To conduct the research, scientists will use a $3.4 million grant from the National Institute of Food and Agriculture, an arm of the U.S. Department of Agriculture.

The system would extend from a tractor or ATV to grab the tree trunk. Because the grip has many small needles, it can create numerous tiny openings in the tree, said Batuman, a faculty member at the UF/IFAS Southwest Florida Research and Education Center in Immokalee, Florida.

Bactericides can enter the tree through those small openings, he said. These areas on the trunk with openings will be covered with a reservoir, such as a funnel or plastic balloon, that will hold the liquid containing the bactericide, Batuman said.
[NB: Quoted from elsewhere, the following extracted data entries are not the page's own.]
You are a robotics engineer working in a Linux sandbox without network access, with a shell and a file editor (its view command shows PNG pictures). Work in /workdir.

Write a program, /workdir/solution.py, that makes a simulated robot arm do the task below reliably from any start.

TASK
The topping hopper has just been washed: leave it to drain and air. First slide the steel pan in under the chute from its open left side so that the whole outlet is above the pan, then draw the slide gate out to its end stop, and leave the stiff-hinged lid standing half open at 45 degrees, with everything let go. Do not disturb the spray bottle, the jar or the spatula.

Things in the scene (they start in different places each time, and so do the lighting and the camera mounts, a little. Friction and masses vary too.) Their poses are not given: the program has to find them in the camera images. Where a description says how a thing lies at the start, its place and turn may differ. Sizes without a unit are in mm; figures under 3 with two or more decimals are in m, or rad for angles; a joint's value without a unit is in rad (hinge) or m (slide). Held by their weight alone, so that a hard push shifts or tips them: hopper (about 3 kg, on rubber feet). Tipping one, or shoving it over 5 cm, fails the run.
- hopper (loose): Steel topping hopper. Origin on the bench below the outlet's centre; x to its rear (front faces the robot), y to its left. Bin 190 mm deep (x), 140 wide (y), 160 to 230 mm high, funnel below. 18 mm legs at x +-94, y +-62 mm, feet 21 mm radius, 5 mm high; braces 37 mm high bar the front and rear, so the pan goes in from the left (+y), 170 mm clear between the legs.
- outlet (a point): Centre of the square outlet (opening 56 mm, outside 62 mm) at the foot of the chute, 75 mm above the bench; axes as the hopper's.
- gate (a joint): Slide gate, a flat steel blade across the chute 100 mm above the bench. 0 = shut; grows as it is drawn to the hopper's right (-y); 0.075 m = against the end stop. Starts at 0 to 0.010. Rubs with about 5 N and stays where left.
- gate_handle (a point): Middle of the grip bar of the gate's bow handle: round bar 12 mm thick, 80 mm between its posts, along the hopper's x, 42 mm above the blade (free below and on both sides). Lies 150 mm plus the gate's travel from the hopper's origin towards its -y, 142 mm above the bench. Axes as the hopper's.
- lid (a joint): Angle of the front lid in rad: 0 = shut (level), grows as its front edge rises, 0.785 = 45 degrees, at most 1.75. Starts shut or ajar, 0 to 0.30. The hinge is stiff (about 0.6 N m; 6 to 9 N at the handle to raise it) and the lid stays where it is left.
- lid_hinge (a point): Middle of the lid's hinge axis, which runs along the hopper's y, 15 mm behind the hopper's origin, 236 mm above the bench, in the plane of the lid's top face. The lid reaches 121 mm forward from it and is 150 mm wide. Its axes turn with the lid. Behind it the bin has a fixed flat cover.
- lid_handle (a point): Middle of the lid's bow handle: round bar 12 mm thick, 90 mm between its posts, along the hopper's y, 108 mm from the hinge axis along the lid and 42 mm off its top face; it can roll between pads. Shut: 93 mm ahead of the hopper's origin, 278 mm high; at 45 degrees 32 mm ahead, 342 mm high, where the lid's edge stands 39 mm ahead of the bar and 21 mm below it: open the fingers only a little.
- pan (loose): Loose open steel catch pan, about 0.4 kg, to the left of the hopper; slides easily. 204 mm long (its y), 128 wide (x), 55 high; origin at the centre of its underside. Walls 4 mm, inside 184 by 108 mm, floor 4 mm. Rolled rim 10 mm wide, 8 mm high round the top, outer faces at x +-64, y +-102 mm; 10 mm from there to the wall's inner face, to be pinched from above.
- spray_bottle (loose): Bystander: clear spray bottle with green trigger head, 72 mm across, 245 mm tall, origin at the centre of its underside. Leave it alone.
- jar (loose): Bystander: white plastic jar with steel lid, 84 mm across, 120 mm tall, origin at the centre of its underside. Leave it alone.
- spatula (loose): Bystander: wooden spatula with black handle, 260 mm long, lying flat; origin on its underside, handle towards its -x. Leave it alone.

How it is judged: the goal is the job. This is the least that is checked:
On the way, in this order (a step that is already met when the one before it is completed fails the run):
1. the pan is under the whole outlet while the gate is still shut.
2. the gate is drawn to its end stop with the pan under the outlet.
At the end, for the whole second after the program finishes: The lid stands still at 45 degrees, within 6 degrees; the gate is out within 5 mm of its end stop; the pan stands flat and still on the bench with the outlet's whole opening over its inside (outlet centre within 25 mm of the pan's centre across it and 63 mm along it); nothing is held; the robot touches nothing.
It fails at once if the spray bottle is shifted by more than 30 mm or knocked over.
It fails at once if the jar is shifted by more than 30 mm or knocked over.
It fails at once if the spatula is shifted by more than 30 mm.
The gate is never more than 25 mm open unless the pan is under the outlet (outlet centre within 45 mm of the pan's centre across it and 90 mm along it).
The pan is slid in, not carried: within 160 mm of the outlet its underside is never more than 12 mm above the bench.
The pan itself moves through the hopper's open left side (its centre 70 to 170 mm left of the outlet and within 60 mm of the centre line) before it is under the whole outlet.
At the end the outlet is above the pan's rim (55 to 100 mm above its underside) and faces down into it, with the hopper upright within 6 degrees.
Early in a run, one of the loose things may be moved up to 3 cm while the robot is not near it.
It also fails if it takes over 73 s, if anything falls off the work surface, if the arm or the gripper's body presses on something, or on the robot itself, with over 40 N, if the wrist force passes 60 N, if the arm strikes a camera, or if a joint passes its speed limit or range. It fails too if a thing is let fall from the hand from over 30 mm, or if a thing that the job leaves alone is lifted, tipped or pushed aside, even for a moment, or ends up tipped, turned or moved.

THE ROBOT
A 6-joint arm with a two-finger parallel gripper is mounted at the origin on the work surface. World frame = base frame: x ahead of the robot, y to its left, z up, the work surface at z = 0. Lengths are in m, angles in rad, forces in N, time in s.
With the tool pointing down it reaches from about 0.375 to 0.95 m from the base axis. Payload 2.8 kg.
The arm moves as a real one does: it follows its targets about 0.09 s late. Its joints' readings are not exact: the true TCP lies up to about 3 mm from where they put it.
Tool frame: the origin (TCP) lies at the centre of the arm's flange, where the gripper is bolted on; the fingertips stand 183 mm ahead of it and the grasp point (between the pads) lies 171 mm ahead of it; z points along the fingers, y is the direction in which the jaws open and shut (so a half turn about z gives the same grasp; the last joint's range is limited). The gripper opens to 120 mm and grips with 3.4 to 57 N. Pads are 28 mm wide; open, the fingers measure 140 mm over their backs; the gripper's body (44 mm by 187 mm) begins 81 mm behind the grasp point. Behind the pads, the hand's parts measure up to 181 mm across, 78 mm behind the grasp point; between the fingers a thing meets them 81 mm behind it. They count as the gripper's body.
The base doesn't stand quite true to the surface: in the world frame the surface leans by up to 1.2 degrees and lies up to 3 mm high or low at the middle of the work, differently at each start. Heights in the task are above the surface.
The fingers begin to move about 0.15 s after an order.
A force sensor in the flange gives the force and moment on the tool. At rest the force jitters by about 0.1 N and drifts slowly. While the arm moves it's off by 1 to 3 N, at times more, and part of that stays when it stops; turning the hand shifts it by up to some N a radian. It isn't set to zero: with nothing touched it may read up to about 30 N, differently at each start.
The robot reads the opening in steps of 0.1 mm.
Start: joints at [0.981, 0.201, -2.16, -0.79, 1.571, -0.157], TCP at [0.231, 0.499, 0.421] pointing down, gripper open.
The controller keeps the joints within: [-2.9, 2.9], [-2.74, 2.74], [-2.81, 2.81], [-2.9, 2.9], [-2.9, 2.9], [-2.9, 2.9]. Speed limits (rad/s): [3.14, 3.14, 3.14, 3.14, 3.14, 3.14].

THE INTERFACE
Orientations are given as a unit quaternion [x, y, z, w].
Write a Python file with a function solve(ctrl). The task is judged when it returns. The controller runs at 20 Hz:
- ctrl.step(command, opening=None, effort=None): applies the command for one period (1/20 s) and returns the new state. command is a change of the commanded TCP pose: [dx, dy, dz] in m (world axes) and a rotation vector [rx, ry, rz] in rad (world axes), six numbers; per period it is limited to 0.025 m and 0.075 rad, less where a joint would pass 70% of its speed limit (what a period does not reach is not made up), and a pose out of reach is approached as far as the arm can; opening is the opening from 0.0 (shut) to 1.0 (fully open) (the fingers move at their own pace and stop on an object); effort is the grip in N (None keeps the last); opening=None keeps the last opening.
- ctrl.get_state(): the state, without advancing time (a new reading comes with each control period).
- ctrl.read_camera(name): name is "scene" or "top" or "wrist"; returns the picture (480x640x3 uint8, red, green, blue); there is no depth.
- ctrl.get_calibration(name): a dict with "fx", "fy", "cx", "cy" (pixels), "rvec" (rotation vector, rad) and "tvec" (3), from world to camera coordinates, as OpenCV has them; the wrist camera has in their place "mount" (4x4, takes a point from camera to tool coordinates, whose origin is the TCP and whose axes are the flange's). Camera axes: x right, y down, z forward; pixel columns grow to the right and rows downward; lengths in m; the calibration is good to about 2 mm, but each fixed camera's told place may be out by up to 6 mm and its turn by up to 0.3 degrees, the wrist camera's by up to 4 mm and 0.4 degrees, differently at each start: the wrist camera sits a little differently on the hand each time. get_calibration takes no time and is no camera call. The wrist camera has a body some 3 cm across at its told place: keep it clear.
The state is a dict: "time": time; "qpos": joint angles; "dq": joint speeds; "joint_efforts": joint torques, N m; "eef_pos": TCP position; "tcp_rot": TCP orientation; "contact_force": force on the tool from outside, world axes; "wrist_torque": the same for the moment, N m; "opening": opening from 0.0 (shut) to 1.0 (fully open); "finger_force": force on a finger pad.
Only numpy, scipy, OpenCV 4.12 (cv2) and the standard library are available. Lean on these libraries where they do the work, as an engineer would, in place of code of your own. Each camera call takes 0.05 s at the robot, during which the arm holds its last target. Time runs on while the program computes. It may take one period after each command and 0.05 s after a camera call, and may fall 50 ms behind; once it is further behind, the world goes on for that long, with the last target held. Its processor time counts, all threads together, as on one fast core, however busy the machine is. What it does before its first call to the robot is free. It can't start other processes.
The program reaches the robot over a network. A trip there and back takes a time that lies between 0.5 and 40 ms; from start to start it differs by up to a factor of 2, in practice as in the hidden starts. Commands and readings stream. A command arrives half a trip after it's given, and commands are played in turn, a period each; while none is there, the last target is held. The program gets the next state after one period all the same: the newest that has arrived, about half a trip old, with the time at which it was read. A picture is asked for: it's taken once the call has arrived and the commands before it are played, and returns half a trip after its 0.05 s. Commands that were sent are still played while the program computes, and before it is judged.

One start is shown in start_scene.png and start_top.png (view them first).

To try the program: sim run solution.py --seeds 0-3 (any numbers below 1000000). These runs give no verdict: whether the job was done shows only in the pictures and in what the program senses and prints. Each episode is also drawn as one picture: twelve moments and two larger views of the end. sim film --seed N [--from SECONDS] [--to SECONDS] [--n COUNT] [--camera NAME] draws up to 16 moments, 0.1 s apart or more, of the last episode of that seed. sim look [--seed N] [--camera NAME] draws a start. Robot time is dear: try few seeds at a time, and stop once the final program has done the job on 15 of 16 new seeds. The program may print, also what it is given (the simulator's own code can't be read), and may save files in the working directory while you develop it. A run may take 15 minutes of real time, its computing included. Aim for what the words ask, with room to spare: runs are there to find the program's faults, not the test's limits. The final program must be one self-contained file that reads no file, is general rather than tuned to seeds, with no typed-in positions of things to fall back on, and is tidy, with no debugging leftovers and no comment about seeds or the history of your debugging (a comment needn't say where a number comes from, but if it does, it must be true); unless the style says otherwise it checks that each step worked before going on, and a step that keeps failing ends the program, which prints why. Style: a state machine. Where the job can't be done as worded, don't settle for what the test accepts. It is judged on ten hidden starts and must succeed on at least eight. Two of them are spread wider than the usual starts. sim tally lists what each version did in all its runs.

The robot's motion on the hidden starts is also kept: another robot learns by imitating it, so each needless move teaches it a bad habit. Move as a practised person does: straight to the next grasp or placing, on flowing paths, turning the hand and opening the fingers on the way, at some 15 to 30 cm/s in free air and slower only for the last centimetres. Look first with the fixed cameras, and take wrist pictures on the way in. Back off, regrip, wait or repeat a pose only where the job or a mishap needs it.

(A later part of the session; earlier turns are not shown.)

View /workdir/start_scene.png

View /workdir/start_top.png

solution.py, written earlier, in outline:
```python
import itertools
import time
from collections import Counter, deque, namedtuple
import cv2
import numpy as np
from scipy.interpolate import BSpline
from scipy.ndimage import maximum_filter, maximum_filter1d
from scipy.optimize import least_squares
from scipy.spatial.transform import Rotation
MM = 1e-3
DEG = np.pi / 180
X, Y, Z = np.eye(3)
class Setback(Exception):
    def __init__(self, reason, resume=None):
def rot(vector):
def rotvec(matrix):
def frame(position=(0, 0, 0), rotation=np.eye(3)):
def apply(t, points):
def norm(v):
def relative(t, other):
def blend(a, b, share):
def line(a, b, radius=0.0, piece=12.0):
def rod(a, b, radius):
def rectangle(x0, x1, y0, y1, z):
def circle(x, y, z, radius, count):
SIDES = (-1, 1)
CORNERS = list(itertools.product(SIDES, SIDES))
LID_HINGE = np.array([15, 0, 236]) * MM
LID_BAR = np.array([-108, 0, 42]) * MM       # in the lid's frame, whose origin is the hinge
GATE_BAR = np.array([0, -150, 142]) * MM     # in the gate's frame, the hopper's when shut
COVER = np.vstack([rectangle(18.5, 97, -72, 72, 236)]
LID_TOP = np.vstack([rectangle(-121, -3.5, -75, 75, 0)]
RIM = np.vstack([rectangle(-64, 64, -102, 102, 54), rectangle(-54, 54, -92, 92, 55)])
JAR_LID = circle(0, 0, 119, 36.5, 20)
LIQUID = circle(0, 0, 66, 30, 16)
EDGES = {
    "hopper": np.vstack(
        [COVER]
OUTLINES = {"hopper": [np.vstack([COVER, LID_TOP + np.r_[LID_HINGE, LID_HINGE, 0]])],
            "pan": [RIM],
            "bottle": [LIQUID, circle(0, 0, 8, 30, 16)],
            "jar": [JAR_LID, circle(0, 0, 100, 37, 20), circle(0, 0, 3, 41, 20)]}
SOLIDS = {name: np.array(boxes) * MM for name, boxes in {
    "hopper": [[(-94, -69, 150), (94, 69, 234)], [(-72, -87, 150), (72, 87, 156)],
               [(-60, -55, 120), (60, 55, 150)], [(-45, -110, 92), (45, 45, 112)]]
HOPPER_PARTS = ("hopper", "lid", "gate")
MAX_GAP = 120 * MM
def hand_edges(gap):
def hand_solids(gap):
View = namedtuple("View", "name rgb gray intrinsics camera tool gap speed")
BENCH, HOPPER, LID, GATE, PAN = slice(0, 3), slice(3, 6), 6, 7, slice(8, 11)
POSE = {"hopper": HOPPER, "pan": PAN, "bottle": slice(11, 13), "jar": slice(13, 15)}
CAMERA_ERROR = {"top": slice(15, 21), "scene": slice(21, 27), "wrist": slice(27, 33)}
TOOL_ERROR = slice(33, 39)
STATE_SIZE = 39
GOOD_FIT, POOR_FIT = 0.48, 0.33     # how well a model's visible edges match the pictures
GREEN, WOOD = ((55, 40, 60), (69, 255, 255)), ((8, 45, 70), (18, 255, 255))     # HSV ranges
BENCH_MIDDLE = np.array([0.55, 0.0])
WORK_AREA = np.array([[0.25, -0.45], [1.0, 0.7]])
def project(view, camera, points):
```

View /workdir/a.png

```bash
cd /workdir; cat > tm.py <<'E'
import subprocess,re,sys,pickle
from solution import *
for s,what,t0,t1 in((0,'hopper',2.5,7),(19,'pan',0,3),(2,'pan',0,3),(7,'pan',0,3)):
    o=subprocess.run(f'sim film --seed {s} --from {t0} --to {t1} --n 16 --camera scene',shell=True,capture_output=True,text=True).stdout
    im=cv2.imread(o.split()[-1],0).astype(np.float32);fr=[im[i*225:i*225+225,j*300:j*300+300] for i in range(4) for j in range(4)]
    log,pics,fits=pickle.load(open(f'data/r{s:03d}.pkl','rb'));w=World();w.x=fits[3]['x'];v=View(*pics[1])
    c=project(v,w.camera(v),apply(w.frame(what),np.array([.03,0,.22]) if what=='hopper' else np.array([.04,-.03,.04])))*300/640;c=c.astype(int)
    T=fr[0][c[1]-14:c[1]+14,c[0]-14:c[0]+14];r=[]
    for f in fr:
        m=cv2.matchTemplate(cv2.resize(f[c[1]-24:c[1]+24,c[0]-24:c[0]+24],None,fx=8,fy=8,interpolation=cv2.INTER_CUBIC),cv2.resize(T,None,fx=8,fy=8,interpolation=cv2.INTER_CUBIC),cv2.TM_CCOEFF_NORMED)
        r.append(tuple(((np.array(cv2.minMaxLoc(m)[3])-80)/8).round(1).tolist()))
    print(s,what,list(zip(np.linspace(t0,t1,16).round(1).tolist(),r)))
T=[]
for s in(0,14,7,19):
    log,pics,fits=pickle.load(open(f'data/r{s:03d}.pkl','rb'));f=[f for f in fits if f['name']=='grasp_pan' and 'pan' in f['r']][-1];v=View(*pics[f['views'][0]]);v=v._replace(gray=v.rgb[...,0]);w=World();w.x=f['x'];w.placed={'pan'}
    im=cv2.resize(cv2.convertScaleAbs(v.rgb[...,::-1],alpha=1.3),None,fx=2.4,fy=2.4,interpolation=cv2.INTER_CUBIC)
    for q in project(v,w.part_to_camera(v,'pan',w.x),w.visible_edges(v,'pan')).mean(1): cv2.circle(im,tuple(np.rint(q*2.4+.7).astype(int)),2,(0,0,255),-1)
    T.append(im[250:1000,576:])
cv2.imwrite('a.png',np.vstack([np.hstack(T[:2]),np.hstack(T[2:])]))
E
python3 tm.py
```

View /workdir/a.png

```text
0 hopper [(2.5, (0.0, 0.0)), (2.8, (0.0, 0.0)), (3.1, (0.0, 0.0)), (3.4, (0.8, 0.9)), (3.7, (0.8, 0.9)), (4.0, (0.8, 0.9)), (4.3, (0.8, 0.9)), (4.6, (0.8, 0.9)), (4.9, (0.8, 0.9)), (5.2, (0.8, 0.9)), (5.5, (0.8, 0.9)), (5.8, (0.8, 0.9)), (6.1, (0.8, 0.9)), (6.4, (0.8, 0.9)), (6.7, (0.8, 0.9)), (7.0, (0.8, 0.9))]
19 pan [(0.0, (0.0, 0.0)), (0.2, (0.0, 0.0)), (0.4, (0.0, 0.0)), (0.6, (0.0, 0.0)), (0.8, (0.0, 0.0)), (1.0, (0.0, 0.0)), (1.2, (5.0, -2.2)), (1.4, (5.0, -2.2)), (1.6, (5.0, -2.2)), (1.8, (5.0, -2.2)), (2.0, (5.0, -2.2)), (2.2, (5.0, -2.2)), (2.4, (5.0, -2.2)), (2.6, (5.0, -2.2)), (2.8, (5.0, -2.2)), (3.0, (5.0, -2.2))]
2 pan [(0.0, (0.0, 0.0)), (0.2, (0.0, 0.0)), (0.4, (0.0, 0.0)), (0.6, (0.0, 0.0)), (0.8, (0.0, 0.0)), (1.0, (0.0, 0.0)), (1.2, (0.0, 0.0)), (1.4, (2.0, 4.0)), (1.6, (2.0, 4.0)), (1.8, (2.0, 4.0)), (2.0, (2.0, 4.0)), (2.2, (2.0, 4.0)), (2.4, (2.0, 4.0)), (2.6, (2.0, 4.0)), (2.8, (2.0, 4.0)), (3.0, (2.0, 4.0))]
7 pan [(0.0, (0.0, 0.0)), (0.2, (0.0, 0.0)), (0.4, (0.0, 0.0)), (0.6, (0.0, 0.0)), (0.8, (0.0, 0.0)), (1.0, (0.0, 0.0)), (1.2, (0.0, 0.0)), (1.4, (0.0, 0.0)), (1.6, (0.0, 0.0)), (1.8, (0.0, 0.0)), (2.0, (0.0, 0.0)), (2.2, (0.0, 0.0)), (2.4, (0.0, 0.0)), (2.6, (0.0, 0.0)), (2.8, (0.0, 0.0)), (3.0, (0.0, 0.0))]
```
The liquid then slowly enters through the holes of the trunk.

This contrasts with traditional tree trunk injections, in which a grower would use large, single-needle syringes to inject liquid materials in one spot, Batuman said.

Most bactericide treatments are not very effective at staving off citrus greening because they were not directly delivered into the citrus vascular system, where greening — and its associated bacterium, Candidatus Liberibacter asiaticus (CLas) lives, he said. The therapeutic chemicals can kill or suppress the growth of CLas and can be used in greening-affected plants, Batuman said. The system can also help newly planted trees fight greening by controlling the Asian citrus psyllid, which can transmit greening into citrus plants, he added.

Researchers see the automated delivery system as part of an integrated pest management program to help stem the psyllid.

“We are developing a delivery method that will send chemicals with therapeutic potential into phloem, where bacteria live,” Batuman said.

This four-year project will also study citrus vascular systems with a multidisciplinary research team. Members of the team are Nabil Killiny, associate professor of plant pathology; Amit Levy, assistant professor of plant pathology; Ute Albrecht, assistant professor of horticultural sciences; Fernando Alferez, assistant professor of horticultural sciences; Yiannis Ampatzidis, assistant professor of agricultural and biological engineering and Tara Wade, assistant professor of food and resource economics — all with UF/IFAS. Also on the team are Louise Ferguson, Extension specialist with the University of California-Davis and Veronica Ancona, assistant professor of plant pathology at the Texas A&M University-Kingsville Citrus Center.